Ceremony to honor ‘special, special kid’ in Forsyth County
CLEMMONS, N.C. — Through his two-year battle with cancer, Jonah Hammett desperately wanted to get back on a baseball field, according to the Winston-Salem Journal.
And after today, he’ll always have a presence at the Southwest Forsyth Little League complex. SWFLL officials will retire his No. 17 jersey and hang a No. 17 sign next to the scoreboard on Field 3. The jersey ceremony will be at 7 p.m. and is open to the public.

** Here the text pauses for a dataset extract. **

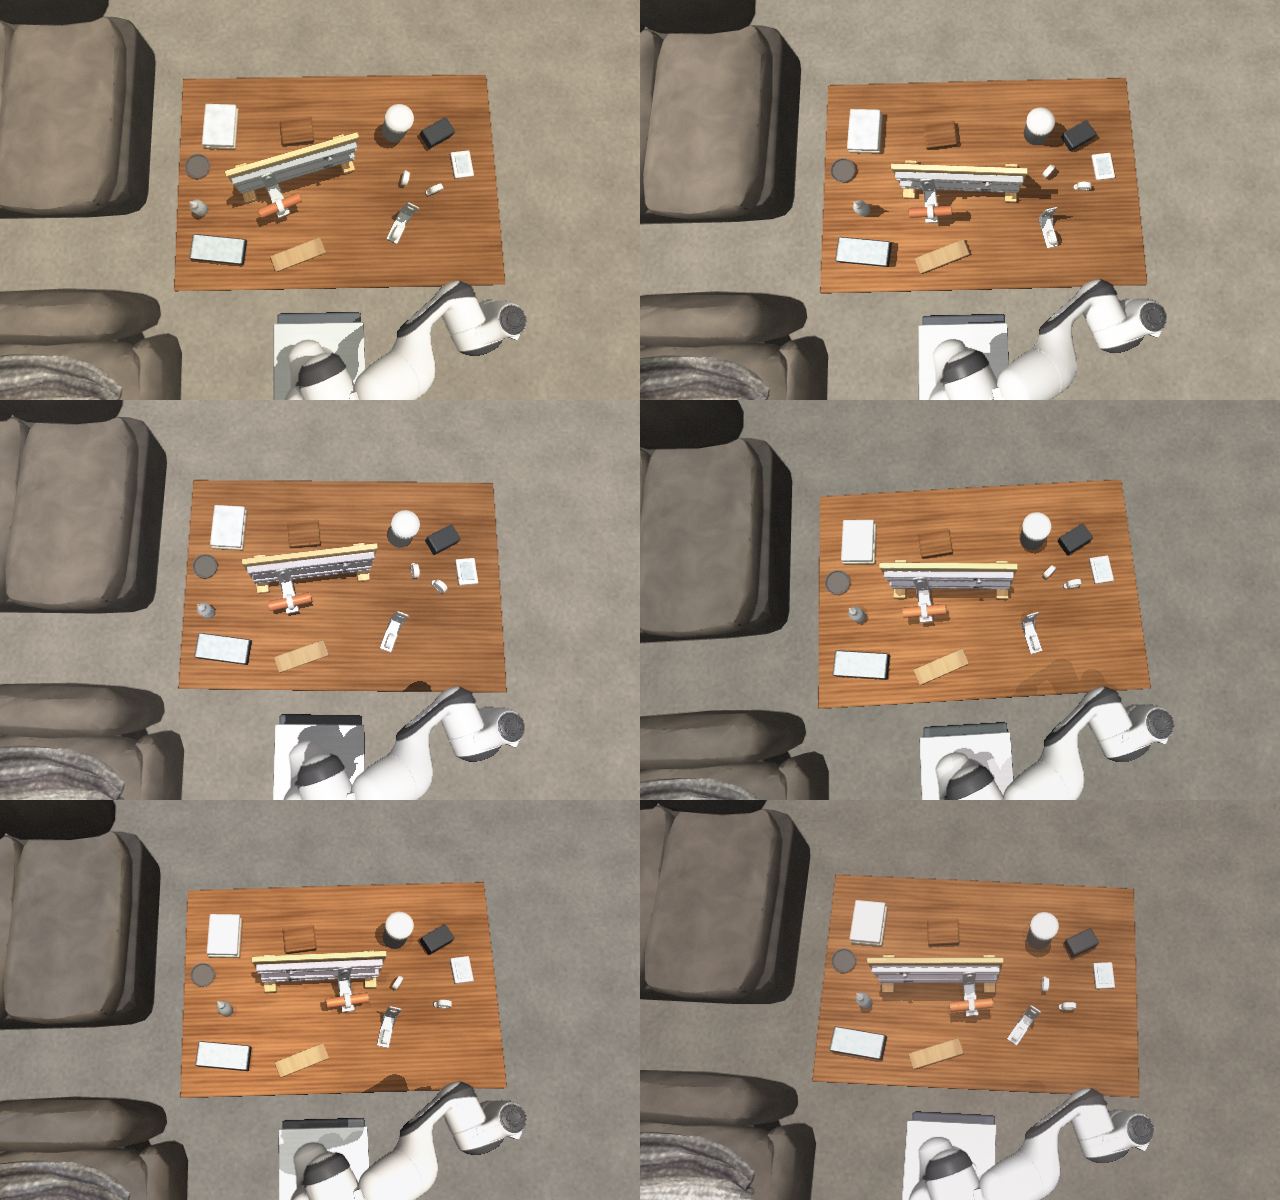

Hammett, a 14-year old former Little Leaguer, lost his battle with a rare form of brain cancer May 8 after multiple surgeries and a fight that inspired a community.
“He was just such a special, special kid, and the family is just so special. It’s just amazing what they’ve done for our league and what they’ve given to us,” said Barry Leonard, SWFLL’s president. “We’ll never be able to repay them … just by allowing us to follow along through this unfortunate journey — but it’s one that I think has opened a lot of eyes.”
Hammett had anaplastic ganglioglioma, a disease that was diagnosed in June 2012 just before he was to travel to Cooperstown, N.Y., to play in a baseball tournament. Treatment worked, and he was able to play at SWFLL in May 2013. But the cancer eventually made an aggressive return, and the Hammetts were told last July that it was inoperable.
As he weakened, Jonah tried his best to laugh and smile and maintain an exercise regimen. In early April, he was a groomsman in his brother Jeremy’s wedding, and that night, family members said there was little hint of the toll cancer had taken.
“He danced absolutely the entire night from the time the reception started until it ended. He had the best time,” said Amy Hammett, Jonah’s mother. “It was really special.”
Not long after, officials at SWFLL invited Jonah to be a part of the league’s opening-night ceremonies April 11. Some days, Jonah didn’t feel up to doing anything, but that night, he threw out the league’s first pitch of the season while surrounded by hundreds of children wearing “Team Jonah” shirts.
It was the last time Jonah stood on a baseball field, and it was a memorable moment for his mother.
“He had a great time that night. He was laughing and talking to everybody … you just had no clue that a month from then, he wouldn’t be there,” Amy said. “There’s a lot of good memories in that, the smile on his face was just as big as could be.”
About a week later, his health began rapidly deteriorating, and Jonah was hospitalized twice, the last time at the end of April to be given fluids.
Jonah’s condition worsened by the day, Amy said, and doctors learned after more tests that the cancer had spread quickly and aggressively, telling the Hammetts they were shocked by how devastating it was.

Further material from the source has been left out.